After the sad story of the Armenian cemetery of Julfa, let us now see a merry cemetery.
The merry cemetery – this is also how it is “officialy” called: Cimitirul Vesel – is in the village of Săpânţa of Maramureş county at the Ukrainian-Romanian border, only some eighty kilometers from the Hungarian border. Its establishment was the merit of the local wood carver Stan Ioan Patraş who since around 1935 has become with his popular rhymed epitaphs and colored death images the specialist of wooden crosses in the village. These crosses attest the same breathtaking creativity of Romanians as among others the village churches and wooden houses painted both in- and outside all over Transylvania.
The verses and the images represent the life of the deceased as compressed into one definitive moment, in a fixed posture, like on the peasants’ photos: in the way as they wanted to see themselves and have themselves seen, indicating that they suited the norms of the community.

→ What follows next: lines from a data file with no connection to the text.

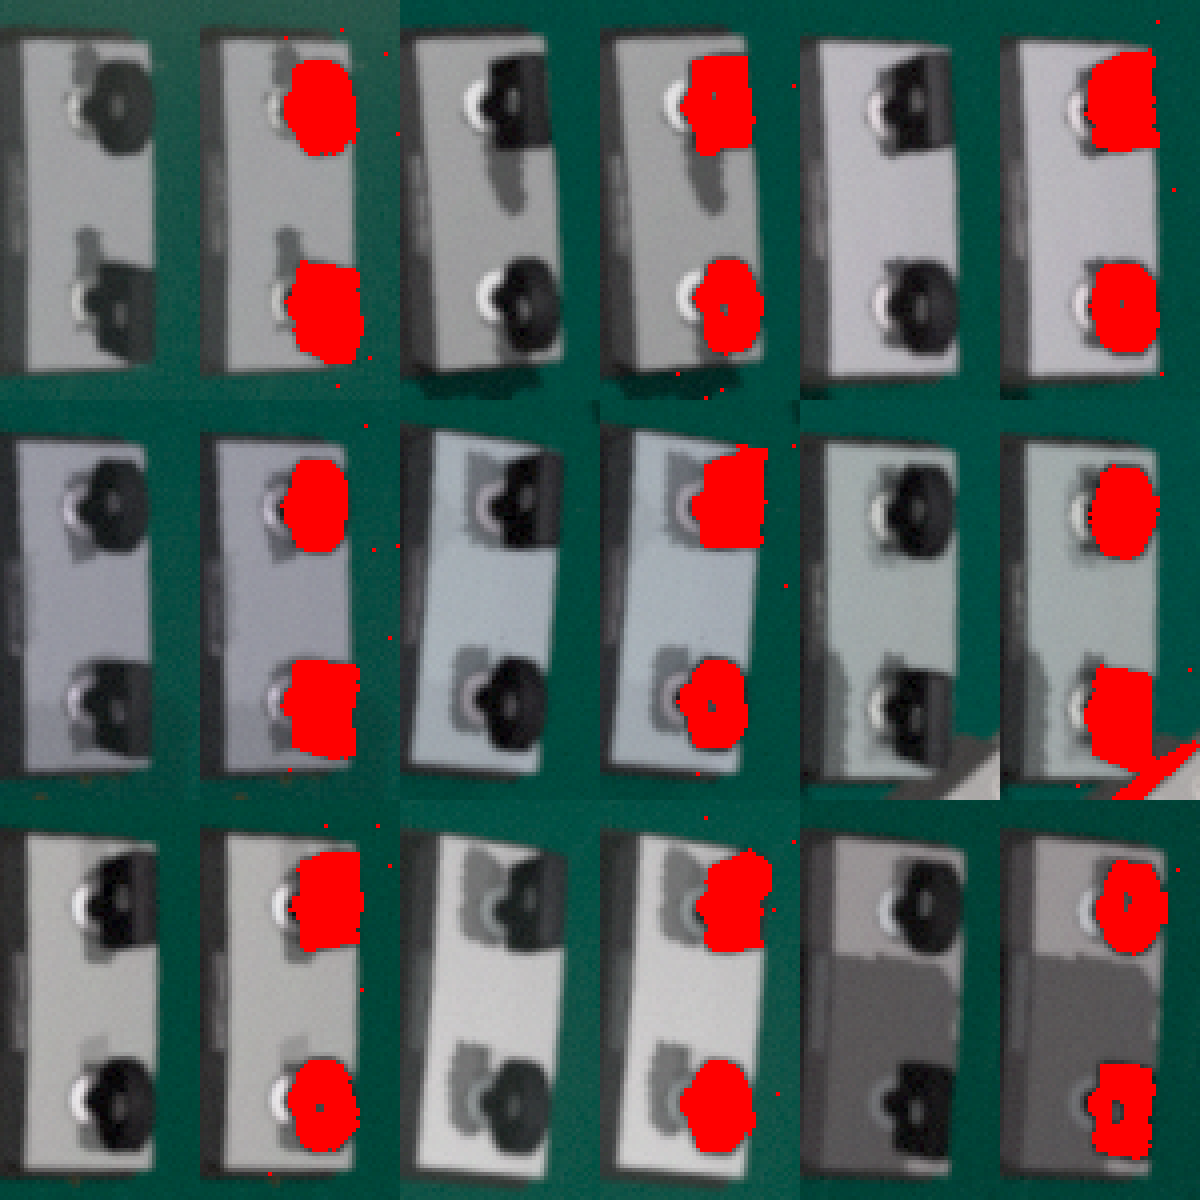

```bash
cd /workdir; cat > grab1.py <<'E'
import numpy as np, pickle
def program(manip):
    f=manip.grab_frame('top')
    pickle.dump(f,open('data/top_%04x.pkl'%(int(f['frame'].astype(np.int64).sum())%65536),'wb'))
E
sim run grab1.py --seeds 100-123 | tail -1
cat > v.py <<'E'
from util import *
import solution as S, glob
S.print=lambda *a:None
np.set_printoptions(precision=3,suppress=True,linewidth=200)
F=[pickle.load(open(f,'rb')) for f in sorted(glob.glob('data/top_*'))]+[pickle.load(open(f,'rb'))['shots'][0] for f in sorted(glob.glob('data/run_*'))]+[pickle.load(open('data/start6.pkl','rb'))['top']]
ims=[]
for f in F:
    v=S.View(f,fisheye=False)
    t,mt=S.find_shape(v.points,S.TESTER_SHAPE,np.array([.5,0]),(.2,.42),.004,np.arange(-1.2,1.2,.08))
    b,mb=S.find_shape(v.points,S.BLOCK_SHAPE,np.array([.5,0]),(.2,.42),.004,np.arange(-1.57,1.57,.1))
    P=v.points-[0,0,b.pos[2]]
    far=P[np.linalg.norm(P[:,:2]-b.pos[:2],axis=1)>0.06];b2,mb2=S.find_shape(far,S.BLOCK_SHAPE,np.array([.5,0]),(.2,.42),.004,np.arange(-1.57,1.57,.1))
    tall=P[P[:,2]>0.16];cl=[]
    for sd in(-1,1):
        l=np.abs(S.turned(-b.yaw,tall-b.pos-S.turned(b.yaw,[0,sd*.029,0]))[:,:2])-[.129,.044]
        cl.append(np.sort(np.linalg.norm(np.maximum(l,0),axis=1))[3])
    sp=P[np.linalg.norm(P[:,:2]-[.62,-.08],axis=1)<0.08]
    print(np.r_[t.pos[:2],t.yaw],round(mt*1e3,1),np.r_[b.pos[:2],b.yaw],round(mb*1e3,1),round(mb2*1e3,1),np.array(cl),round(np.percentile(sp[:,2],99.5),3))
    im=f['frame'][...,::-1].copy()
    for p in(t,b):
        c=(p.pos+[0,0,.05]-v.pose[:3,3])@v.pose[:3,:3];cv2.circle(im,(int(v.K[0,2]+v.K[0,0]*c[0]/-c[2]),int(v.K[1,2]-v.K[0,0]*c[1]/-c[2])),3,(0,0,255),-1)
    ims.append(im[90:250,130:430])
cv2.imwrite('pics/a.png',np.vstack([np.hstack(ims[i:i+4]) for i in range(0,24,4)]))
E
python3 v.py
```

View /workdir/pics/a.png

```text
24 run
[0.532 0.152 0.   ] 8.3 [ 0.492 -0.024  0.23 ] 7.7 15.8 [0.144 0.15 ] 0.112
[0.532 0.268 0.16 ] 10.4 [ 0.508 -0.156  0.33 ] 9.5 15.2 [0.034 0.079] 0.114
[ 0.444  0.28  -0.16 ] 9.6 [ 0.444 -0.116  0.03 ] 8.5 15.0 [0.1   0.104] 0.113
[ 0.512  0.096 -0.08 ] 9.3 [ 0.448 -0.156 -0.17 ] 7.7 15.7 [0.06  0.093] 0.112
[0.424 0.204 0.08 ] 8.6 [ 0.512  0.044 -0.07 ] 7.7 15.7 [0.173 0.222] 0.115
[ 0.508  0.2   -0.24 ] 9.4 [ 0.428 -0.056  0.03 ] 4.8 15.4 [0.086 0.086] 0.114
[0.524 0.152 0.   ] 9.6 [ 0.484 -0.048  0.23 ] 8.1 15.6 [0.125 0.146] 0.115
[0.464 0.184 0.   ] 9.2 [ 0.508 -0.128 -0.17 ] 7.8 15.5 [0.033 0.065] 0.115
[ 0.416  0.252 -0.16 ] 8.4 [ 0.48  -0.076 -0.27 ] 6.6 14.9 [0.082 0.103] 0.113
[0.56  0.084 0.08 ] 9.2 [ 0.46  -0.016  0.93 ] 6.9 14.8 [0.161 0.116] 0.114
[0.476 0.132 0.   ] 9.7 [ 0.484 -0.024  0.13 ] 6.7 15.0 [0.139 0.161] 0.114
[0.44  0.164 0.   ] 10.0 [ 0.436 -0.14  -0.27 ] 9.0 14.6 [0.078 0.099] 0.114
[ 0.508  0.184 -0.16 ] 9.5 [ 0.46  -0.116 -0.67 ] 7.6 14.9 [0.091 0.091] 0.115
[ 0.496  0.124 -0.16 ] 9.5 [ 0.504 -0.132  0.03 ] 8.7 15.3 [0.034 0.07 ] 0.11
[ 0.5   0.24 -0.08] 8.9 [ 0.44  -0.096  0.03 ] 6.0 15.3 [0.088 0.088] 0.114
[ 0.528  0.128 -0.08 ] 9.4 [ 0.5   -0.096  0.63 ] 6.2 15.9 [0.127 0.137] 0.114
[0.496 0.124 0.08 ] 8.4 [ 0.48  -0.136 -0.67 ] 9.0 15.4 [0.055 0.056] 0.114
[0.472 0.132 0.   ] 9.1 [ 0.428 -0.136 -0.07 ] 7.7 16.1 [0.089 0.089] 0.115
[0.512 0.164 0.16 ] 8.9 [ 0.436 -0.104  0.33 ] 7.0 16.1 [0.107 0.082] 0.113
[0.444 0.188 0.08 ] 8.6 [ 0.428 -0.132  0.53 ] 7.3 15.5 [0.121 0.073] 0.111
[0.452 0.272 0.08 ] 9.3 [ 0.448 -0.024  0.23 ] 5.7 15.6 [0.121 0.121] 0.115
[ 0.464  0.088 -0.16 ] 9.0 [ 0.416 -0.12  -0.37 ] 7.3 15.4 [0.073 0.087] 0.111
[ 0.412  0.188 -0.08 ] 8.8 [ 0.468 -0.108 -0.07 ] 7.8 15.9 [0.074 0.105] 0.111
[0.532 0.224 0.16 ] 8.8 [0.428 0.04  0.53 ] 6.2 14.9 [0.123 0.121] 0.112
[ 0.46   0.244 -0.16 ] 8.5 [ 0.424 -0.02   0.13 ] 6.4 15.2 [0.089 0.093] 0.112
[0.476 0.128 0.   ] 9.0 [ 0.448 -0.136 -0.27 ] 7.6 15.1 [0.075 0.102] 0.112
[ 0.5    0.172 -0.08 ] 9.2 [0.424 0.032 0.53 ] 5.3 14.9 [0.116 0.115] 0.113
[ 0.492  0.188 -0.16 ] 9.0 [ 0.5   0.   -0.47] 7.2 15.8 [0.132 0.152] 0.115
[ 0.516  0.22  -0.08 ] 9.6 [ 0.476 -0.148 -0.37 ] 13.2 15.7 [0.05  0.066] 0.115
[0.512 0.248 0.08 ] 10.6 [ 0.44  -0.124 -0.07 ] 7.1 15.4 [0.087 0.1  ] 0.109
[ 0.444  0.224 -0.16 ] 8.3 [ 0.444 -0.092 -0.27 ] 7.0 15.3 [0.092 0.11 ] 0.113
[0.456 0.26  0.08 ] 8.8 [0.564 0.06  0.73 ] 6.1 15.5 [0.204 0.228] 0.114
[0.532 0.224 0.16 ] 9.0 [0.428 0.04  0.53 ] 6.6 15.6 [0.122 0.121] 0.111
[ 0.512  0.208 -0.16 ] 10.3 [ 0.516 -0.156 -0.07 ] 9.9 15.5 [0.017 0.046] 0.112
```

In a very few case the grave-post presents the deceased without any idealization. Who was it to permit to (or even pay for) having his or her kin immortalized in this way? One thing is certain that this cross will be a memento against drinking for the whole community in his death just like his person was in his life.
And here is the inn-keeper too, who was his ruin. True, he apologizes of having always cautiously retailed alcohol: “to whoever it went quickly to the head, I only gave a half shooter, but to the sober ones I gave with full glass”.
In other cases it is the reason of the death that they represent, when it was exceptional and tragic and thus memorable for all.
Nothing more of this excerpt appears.